Durante mucho tiempo después de la visita de Luis, pensé en lo que inadvertidamente él me había revelado y que explicaba los misterios de mi pasado. En la vida, me había visto forzado a vivir muchas mentiras. Lo que nunca supe era que la mayor de todas ellas me había sido impuesta en el momento de mi nacimiento.
Don Eduardo no me dijo que se había casado con mi madre. Así era como yo lo consideraba: como don Eduardo, no como mi padre.
Quizá dio por sentado que yo lo sabía o que fray Antonio me había contado la verdad. Pero la gran esperanza de fray Antonio era que el hecho de desconocer esa verdad me protegiera. Por supuesto, no fue así. Había demasiadas cosas en juego como para confiar en que la verdad quedaría sepultada.
Traté de imaginar cómo se había desarrollado la trágica obra del honor de la familia y la herencia familiar. La anciana matrona había enviado al joven don Eduardo a la hacienda para que Ramón, que era el administrador de la misma, le enseñara las cualidades propias de un caballero.

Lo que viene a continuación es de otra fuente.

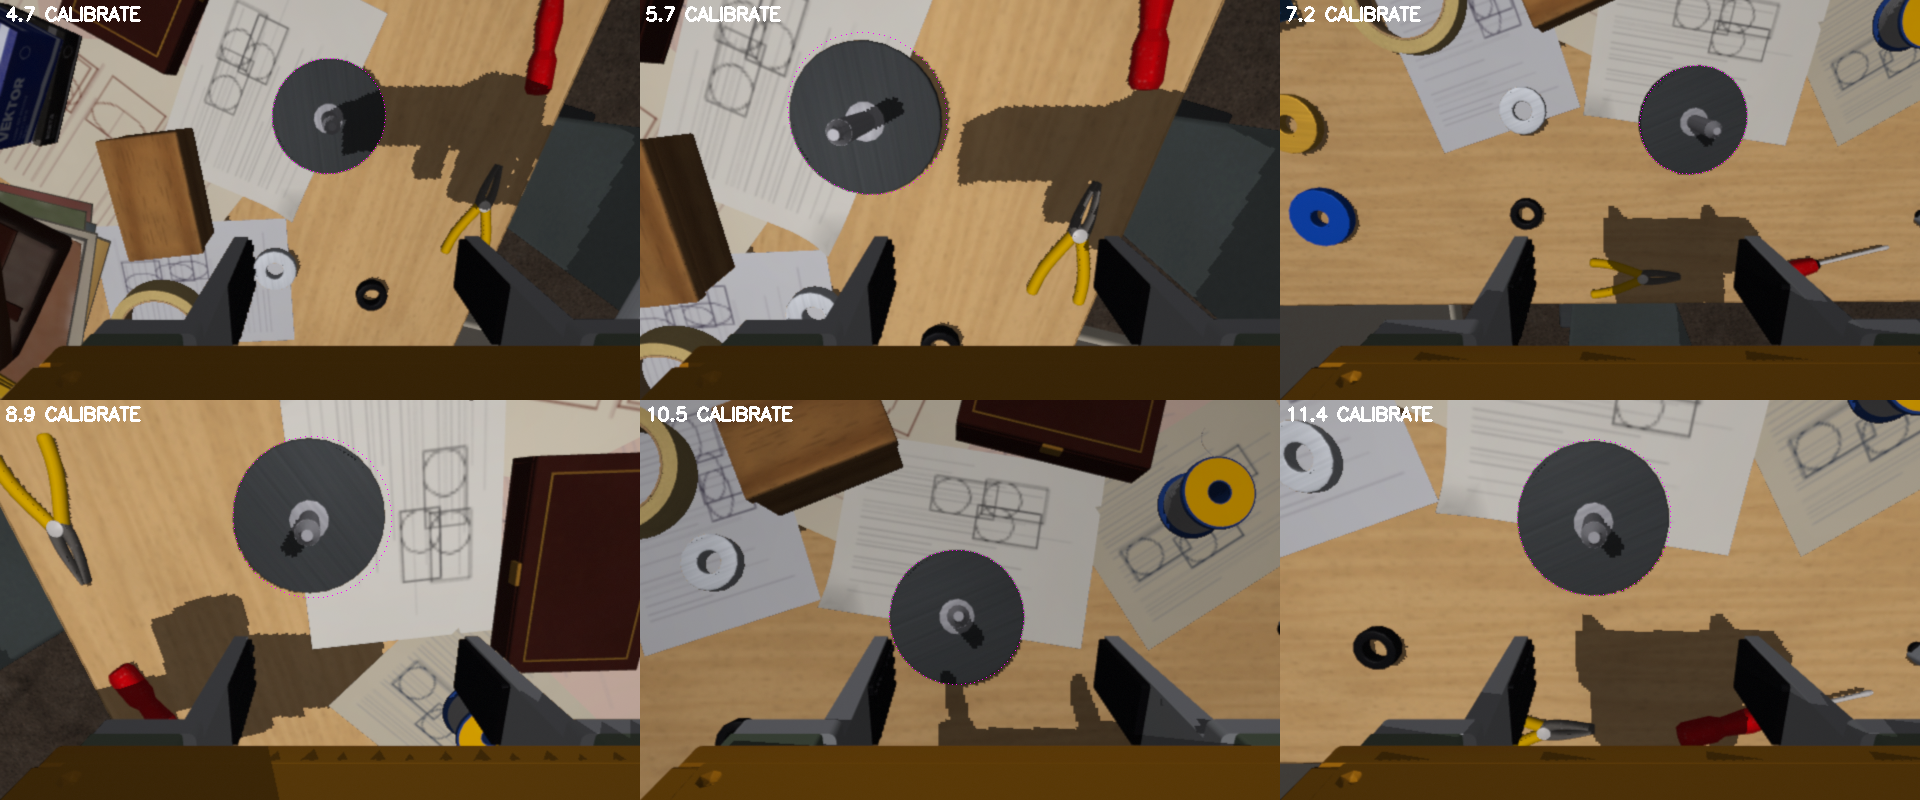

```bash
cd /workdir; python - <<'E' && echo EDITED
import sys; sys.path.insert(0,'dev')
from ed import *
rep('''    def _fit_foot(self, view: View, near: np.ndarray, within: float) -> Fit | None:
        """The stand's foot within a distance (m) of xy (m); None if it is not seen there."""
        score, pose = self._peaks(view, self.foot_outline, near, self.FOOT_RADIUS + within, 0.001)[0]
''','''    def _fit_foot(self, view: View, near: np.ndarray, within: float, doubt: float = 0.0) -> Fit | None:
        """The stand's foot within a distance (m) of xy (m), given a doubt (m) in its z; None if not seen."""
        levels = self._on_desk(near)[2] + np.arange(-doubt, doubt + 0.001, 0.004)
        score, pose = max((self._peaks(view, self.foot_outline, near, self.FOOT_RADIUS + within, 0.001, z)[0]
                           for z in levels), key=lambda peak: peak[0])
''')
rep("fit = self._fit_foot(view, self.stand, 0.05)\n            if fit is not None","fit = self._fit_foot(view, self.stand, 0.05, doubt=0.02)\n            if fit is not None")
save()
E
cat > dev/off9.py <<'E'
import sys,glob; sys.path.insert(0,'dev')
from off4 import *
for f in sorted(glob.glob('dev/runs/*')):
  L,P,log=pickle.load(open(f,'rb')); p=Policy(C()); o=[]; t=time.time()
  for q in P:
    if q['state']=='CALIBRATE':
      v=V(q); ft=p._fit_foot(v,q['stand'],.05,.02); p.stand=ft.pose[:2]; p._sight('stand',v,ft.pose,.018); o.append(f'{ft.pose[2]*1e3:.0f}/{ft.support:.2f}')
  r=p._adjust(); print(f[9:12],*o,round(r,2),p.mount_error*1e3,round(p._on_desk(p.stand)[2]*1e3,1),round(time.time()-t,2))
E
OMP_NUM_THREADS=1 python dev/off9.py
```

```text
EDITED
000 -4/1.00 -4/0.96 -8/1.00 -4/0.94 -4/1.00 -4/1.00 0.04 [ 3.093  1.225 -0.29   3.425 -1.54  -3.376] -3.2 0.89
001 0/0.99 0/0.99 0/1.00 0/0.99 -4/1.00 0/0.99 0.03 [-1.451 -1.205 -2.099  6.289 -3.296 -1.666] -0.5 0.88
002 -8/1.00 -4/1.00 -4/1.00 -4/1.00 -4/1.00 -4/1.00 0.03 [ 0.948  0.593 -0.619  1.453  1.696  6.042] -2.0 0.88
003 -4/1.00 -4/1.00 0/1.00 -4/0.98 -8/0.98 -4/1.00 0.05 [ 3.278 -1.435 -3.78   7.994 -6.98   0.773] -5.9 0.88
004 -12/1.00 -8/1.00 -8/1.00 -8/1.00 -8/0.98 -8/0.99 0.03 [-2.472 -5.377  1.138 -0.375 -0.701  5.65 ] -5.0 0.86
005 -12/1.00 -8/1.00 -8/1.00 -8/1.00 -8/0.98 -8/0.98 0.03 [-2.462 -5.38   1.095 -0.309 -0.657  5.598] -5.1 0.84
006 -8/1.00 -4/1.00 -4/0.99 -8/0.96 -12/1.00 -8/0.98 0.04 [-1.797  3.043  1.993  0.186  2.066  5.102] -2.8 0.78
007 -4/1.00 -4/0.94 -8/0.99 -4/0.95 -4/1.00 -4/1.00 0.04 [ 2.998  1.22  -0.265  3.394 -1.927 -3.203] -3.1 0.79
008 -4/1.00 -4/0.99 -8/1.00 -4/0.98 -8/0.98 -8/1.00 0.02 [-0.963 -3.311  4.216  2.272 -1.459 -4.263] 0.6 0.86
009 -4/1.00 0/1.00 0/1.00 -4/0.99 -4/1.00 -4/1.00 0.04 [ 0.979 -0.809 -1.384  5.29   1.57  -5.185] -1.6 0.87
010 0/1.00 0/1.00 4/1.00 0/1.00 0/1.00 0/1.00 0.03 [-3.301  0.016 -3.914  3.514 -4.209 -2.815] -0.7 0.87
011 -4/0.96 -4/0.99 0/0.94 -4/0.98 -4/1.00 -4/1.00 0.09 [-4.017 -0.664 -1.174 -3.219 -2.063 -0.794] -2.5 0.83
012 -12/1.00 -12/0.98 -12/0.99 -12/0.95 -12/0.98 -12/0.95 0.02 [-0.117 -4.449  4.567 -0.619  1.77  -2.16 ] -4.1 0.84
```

Amigos, ¿y qué es lo que indica que un caballero es un verdadero hombre? Pues su mujer, su espada y su caballo, y no siempre en ese orden. Ramón debió de pasarlo en grande cuando su joven protegido eligió a una bonita india para acostarse con ella. Tal vez él se lo contó a la anciana y le dijo que su hijo se estaba portando como un verdadero caballero español.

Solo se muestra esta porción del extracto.